Back in 1823, when the United States was a brash young contender, President James Monroe dashed off a letter to the crowned heads of Europe saying their land grab activity was okay so long as they weren’t grabbing lands he wanted to grab. Jimmie had an eye on Indian Territory. He was a visionary who knew in his heart of hearts the USA would someday emerge as a world power. His vision even anticipated the Homestead Act of 1860 which legitimized a domestic land grab closer to home.
During the previous 300 years Spain and Portugal had been up to their armpits “colonizing” North, South and Central America along with vast swaths of territory in the Pacific. By the early 1800s Spain could lay claim to the entire Pacific Coast from what we know now as the southern Oregon border as far south as the tip of Antarctica. But they were getting stretched thin on the home front.

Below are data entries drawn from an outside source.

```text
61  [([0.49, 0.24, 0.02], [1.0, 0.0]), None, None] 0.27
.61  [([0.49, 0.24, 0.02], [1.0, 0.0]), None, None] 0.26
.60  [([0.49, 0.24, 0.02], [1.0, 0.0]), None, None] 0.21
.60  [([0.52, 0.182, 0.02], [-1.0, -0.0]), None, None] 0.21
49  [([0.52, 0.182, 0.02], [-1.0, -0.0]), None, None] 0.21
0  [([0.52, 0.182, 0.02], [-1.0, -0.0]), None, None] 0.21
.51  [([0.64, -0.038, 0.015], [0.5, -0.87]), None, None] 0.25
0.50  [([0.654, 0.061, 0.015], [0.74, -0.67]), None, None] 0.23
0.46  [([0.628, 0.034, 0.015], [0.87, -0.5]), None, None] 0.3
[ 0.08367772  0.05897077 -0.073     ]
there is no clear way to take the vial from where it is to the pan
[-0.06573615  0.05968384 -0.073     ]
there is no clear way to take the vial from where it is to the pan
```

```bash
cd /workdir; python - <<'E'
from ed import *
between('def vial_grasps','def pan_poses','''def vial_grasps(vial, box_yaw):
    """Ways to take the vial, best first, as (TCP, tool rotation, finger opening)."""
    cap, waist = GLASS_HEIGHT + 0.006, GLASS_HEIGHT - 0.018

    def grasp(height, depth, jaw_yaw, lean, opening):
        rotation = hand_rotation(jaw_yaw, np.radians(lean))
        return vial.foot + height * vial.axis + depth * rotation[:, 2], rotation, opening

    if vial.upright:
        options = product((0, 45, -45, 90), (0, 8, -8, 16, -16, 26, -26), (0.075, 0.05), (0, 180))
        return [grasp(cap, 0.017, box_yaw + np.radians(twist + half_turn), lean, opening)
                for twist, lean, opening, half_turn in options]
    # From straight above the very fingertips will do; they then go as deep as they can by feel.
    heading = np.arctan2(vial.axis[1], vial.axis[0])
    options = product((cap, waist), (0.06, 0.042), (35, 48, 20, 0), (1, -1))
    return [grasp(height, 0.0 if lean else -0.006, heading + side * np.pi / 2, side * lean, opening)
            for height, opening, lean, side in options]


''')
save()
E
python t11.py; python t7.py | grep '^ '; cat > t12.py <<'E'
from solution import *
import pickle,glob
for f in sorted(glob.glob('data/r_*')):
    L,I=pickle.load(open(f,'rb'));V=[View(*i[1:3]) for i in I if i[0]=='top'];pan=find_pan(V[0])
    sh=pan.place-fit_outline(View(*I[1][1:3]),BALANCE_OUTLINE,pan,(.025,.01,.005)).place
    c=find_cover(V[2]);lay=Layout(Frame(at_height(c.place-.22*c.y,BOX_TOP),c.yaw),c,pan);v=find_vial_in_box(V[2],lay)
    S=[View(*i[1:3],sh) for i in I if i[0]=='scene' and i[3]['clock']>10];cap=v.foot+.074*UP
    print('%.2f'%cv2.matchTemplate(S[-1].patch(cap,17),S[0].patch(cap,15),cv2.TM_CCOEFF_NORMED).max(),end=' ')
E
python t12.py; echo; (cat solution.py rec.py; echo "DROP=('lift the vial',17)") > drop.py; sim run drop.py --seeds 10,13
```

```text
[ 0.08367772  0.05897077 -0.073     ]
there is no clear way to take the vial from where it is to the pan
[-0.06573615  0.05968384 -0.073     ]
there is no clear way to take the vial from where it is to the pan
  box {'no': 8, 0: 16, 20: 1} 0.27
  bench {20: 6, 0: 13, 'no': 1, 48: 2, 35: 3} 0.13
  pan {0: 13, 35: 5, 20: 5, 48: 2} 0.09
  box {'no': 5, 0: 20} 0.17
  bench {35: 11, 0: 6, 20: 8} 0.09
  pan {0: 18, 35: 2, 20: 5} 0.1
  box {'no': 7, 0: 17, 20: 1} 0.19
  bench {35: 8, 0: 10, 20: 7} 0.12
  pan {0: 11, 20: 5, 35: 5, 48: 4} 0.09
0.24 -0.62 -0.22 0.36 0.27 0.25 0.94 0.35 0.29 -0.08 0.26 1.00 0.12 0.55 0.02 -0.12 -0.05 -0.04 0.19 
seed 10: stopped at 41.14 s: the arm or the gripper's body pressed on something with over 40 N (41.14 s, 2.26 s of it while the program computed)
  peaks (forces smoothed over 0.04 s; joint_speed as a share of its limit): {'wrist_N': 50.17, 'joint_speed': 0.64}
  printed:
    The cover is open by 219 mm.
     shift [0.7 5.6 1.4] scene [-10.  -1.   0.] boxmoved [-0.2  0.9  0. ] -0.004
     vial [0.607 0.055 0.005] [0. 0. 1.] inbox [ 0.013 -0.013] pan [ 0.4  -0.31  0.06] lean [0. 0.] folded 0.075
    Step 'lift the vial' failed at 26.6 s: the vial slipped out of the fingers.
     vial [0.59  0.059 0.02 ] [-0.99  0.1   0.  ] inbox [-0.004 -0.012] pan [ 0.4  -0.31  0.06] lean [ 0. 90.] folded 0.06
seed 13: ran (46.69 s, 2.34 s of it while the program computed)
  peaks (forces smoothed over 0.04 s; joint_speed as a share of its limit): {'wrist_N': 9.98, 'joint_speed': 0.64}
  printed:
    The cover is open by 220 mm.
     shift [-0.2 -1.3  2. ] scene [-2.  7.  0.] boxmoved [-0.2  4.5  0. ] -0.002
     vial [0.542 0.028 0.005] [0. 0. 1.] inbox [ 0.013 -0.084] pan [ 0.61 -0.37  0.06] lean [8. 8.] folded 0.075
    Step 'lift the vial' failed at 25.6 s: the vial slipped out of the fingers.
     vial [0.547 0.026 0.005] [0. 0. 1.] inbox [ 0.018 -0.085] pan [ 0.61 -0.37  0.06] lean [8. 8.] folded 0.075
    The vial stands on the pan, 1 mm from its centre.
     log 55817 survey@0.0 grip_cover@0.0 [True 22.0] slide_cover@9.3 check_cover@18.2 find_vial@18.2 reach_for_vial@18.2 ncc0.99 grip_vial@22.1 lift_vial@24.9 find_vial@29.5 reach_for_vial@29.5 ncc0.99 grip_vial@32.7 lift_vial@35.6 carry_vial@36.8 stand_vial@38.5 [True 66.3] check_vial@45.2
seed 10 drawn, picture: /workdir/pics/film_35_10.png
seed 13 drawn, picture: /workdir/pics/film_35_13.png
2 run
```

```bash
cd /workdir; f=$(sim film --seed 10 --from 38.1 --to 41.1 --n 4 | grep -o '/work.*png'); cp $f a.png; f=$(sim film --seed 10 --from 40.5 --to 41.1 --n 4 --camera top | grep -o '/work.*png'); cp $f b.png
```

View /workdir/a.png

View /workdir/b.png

In 1808 Napoleon invaded Spain and Portugal and took the Royal Families hostage. You might think grabbing lands from your next-door neighbor is the epitome of dirty pool. Not back then. Populist points of view on the Continent were relatively straight-forward. Everybody hated everybody who wasn’t them and the French even hated those who were them if they lived out in the country.
To make matters worse the natives in the out-lying colonies in our own neck of the woods got restless. Maybe we’d set a bad example for enslaved people everywhere with the success of our American Revolution. Maybe indigenous populations everywhere were sick and tired of getting conquested. In any case South and Central American folks decided they wanted independence. They overthrew the “legitimate” governments and tossed the foreigners out. The whole continent of South America was on fire.
And then the revolution hit Cuba. We backed the rebels. After all we’d told the Europeans fifty years earlier in no uncertain terms, we didn’t want no stinking interference in our backyard. Besides the USA was emerging from a protracted period of depression and everybody knows nothing cures depression like a good old-fashioned war.
In 1898 President Bill McKinley sent the battleship Maine down to Havana to protect American citizens. Somebody sank the sucker. Nobody knows who. Mighta been Spain. Mighta been the rebels. Might even have been Teddy Roosevelt who at the time was Secretary of the Navy but who resigned his post to lead the Rough Riders to an easy victory.
The USA had a formidable navy. Spain was down to two rowboats and a rusty frigate. After six months of one-sided war Spain threw in the towel. The USA got the Philippines, Guam and Puerto Rico. Cuba became a USA protectorate which was as close as they could get to independence until Fidel Castro came along but that’s a whole ‘nother story.